Rather than leading the charge to develop new ideas, most company executives take a more hands-off approach to innovation, new research finds.
The study from Twisthink, a product innovation and business strategy consultancy, revealed that just 5 percent of company executives say they take the lead and oversee their organization's innovative processes. Rather, most executives assume a more supportive role in this area, the research found.
Nearly 30 percent of those surveyed described themselves as promoters who encourage a culture of innovation across every level of the company, and 16 percent said they are just spectators who follow the big picture of being innovative but focus most of their attention on improving existing products and services or business challenges. In addition, 17 percent said they are the enablers who provide resources to facilitate the innovation process in their business.

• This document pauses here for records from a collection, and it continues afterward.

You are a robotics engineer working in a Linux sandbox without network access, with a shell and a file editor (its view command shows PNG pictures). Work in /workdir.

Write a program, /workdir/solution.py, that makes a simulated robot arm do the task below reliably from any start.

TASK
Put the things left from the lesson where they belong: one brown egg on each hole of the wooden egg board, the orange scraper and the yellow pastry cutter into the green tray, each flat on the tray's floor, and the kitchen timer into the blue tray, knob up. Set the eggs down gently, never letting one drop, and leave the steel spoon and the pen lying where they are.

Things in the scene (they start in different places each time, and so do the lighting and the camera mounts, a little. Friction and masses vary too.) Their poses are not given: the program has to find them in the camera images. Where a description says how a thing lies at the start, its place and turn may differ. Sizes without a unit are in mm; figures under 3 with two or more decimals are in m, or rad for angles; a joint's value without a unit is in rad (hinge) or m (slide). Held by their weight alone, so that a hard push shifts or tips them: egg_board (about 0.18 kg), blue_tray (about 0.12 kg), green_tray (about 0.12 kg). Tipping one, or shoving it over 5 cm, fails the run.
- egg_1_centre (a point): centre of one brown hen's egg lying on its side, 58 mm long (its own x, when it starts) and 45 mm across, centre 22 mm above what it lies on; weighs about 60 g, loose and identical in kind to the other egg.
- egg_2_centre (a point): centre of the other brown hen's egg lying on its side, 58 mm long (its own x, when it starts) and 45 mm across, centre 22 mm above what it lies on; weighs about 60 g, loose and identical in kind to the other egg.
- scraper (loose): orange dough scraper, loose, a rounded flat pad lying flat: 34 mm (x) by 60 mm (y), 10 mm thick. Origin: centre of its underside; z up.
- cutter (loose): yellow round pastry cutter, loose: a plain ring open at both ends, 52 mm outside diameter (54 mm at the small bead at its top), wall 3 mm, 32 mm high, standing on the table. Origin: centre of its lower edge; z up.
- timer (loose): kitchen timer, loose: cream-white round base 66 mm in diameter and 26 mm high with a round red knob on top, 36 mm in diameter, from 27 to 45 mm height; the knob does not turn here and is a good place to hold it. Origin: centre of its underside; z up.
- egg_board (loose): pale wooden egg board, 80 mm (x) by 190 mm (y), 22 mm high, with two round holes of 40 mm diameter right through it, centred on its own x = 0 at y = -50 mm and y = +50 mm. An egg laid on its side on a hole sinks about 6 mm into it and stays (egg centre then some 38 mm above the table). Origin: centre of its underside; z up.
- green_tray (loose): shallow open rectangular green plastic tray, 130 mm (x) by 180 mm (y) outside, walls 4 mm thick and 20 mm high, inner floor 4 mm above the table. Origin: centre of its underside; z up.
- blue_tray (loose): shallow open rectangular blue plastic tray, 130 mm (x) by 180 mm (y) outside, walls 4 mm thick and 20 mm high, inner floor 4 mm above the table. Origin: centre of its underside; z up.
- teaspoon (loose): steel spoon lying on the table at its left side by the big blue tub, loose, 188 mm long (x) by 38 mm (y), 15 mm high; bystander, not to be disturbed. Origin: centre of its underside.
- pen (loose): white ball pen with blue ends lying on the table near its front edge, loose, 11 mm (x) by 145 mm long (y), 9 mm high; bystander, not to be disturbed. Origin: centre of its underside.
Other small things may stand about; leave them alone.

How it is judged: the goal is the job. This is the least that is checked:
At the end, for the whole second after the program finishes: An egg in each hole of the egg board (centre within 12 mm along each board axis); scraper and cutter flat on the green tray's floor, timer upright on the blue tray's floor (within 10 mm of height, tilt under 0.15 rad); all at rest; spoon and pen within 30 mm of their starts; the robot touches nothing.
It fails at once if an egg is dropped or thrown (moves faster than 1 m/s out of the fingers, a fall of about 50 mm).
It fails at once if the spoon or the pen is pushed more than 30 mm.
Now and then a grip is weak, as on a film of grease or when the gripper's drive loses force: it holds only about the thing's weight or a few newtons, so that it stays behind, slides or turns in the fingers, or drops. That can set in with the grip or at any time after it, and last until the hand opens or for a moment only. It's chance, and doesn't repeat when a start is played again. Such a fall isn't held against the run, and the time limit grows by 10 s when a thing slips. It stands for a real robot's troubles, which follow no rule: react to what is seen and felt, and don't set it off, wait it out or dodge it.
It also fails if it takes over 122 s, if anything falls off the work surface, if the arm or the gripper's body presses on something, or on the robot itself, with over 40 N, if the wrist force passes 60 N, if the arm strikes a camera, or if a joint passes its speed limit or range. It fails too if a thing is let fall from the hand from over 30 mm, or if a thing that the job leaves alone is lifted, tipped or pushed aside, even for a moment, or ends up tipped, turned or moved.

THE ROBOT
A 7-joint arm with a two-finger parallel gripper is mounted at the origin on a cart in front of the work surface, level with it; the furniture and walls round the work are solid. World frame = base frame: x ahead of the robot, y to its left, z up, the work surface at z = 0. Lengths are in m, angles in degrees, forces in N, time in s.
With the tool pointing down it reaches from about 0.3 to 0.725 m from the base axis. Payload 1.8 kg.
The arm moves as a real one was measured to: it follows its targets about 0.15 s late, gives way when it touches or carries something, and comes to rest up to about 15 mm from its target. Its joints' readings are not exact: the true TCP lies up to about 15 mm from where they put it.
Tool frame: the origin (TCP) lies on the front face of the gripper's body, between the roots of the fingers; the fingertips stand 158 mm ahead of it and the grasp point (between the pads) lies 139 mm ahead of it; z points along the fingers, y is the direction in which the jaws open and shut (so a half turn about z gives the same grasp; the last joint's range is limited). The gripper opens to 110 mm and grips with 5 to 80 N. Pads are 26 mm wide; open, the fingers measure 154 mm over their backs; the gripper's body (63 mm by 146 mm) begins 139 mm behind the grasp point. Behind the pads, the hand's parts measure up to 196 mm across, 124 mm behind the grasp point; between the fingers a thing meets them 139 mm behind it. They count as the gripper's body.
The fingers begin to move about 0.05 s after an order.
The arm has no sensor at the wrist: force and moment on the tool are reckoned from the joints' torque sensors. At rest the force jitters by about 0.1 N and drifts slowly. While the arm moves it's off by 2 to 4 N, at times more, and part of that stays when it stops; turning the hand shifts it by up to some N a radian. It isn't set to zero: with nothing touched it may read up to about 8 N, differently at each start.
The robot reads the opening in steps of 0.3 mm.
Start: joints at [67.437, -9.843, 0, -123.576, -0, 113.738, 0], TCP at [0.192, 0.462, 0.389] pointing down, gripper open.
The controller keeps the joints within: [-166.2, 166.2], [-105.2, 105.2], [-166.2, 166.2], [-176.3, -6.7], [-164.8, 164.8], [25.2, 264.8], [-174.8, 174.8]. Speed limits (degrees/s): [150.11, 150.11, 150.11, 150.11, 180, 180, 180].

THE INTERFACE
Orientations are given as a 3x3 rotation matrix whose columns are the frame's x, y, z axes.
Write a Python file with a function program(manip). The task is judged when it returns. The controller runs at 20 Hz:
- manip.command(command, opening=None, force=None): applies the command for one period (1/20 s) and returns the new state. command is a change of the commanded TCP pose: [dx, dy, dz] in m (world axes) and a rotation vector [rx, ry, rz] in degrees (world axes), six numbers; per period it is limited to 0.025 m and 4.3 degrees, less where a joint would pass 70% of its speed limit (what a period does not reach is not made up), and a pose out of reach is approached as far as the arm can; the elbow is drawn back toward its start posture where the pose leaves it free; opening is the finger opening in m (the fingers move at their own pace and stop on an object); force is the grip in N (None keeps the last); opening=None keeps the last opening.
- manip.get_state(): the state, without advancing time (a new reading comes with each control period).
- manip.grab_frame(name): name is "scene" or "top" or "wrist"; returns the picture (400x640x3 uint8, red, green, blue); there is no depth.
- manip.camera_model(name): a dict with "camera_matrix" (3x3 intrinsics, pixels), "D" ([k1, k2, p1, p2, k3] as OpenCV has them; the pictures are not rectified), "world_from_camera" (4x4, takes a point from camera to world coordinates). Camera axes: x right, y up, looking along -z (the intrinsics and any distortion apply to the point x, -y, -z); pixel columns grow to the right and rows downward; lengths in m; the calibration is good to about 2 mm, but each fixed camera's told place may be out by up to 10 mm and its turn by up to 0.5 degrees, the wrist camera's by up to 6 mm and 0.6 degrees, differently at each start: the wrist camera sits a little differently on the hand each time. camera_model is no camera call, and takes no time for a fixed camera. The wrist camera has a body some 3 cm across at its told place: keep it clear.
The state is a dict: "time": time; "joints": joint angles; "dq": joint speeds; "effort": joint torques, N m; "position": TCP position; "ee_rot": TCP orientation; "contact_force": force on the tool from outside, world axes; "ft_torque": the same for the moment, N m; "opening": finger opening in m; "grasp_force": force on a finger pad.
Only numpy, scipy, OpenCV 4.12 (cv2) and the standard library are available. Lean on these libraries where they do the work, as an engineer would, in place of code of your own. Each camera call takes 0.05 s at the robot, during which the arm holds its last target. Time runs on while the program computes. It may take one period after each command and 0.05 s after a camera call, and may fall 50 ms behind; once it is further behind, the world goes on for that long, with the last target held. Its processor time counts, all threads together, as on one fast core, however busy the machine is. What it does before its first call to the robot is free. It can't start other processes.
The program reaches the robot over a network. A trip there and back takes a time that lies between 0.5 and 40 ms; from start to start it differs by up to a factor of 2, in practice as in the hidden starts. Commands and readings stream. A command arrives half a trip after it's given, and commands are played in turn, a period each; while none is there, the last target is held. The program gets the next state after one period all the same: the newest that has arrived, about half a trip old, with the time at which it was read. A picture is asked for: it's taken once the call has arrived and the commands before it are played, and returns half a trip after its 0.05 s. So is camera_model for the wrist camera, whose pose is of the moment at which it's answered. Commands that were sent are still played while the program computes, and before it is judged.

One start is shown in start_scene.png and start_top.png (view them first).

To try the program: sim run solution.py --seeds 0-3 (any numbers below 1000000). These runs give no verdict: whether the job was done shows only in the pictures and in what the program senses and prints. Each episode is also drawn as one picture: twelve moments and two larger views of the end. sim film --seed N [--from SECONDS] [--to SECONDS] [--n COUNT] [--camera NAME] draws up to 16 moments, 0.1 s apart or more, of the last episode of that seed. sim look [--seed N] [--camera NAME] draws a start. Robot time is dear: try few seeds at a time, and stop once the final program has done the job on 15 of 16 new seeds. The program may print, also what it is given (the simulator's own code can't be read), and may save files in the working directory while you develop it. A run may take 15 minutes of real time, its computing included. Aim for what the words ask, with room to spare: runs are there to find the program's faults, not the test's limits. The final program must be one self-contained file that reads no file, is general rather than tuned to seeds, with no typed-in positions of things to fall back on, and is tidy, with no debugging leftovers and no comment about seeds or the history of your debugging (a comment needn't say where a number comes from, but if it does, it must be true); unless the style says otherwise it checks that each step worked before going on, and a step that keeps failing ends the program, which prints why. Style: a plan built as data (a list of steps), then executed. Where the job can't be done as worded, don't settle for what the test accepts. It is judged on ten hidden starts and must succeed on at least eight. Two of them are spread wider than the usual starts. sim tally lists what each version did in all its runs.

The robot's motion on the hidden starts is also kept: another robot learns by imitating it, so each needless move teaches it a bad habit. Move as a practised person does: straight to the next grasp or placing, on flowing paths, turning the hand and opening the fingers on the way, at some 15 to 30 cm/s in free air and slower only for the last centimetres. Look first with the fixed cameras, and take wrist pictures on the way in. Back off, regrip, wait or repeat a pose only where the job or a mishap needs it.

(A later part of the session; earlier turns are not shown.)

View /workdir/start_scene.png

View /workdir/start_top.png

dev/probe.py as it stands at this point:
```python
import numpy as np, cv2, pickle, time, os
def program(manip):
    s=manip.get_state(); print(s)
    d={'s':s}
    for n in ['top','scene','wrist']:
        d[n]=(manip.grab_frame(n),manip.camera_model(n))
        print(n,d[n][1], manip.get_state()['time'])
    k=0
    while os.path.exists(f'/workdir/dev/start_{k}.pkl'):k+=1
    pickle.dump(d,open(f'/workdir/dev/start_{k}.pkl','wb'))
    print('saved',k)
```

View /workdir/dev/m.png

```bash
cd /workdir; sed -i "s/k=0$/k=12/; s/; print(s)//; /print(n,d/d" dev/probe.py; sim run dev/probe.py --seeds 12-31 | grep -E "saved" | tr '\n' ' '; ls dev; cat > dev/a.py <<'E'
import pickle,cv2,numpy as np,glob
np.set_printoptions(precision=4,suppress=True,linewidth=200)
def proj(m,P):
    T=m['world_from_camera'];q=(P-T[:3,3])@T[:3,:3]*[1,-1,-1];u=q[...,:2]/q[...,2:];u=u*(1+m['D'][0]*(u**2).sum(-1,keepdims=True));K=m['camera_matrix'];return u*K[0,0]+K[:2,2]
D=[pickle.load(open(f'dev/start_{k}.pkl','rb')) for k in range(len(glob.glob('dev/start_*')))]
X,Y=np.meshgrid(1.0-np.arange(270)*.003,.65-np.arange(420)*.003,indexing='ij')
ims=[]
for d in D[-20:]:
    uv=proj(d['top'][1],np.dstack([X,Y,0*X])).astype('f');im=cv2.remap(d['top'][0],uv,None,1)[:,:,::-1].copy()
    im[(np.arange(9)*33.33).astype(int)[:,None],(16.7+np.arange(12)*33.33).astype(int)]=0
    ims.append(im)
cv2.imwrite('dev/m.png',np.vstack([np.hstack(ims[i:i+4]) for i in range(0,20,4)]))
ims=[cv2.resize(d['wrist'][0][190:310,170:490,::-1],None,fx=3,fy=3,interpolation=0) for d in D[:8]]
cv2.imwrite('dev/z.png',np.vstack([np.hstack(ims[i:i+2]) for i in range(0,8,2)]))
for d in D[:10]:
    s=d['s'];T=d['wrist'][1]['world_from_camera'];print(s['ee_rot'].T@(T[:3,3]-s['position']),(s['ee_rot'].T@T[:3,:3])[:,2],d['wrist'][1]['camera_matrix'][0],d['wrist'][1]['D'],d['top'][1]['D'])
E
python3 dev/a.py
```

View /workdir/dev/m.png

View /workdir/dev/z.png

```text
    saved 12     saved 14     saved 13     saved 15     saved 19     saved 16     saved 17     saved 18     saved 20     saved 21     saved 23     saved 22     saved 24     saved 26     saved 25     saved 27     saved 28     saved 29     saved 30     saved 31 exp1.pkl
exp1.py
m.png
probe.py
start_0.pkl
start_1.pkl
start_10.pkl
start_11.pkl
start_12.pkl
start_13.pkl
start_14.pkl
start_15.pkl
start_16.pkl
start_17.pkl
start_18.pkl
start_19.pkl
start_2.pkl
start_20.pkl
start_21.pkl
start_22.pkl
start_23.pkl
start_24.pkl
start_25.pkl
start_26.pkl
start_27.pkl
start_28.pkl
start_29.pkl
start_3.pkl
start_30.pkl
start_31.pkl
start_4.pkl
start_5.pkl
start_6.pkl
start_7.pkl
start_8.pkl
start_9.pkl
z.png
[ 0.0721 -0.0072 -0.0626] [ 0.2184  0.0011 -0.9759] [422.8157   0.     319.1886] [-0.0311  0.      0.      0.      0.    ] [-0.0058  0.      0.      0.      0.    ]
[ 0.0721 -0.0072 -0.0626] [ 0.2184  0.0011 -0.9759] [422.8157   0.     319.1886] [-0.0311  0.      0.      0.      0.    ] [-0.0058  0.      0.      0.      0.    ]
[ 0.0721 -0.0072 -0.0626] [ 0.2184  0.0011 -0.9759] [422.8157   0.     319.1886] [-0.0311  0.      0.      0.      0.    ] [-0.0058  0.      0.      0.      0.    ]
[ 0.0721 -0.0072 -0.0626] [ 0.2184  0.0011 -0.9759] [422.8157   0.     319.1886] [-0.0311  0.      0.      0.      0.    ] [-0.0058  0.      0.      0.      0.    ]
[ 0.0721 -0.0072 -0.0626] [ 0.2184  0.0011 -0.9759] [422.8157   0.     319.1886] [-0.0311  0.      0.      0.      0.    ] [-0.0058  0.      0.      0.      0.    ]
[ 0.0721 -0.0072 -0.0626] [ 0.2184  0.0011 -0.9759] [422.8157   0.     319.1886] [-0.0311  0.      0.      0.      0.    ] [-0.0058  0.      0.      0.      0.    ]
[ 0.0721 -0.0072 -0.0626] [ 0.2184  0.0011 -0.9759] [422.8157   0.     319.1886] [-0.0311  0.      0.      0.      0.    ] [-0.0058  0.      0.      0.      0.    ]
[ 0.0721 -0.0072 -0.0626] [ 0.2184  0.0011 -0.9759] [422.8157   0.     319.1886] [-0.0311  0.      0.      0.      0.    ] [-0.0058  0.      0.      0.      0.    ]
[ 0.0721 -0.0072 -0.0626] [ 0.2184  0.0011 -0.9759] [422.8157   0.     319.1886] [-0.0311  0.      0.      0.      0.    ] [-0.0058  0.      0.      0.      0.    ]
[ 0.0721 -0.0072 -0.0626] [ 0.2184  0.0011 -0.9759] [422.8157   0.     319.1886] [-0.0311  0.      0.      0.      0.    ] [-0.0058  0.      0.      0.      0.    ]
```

Some executives are much more involved in fostering new ideas within their organization. The study found that 21 percent of the executives surveyed said they are "doers" who initiate the innovation process and develop the vision and strategies that align with their business priorities, and 16 percent described their role as the supervisor who manages the innovation process. [See Related Story: Job Insecurity Discourages Authenticity and Innovation Among Employees]
Bob Niemiec, managing partner at Twisthink, said innovation requires process, discipline, and the vision and alignment from the highest levels of leadership in order to thrive. "The C suite must be actively engaged, invested and open in order to enable the innovation they are seeking," Niemiec said in a statement.
Overall, those surveyed said being logical, strategic and creative are the top three characteristics of innovation leaders. However, the specific answers and order of importance differed based on how executives described their role in developing and fostering new ideas. Here are the different roles in innovation:
- Doer: creative, logical, risk-taking and strategic
- Promoter: risk-taking, strategic, creative
- Enabler: strategic, logical, organized
- Spectator: collaborative, logical, strategic, objective
- Supervisor: logical, collaborative, strategic
- Leader: logical, visionary, collaborative, creative
Regardless of the role they take in the process, more than 90 percent of executives believe innovation is important for their organization. Nonetheless, just 48 percent have a dedicated innovation process in place.
"It may seem counterintuitive, but you must have a process or approach to innovation; it won't happen magically," Niemiec said.
Those surveyed said that having a clear business strategy and being able to actually implement new ideas have the strongest impact on a company's ability to innovate. Other important factors include developing a culture of risk-taking and having industry expertise and market leadership.
The size of a company, employee diversity, geographic location and a repeatable research process have the smallest effect on an organization's ability to innovate, according to those surveyed.
Regarding future innovation, the executives said they were most concerned about their ability to keep up with rapid technological change and allocate proper talent.
"In our experience, innovative leaders embrace emerging technologies, excellence in design and are a student of new business models that exist beyond their own industries," Niemiec said.
The study was based on surveys of 200 senior executives who have a vice president or higher job title at an organization with an annual revenue of at least $500 million.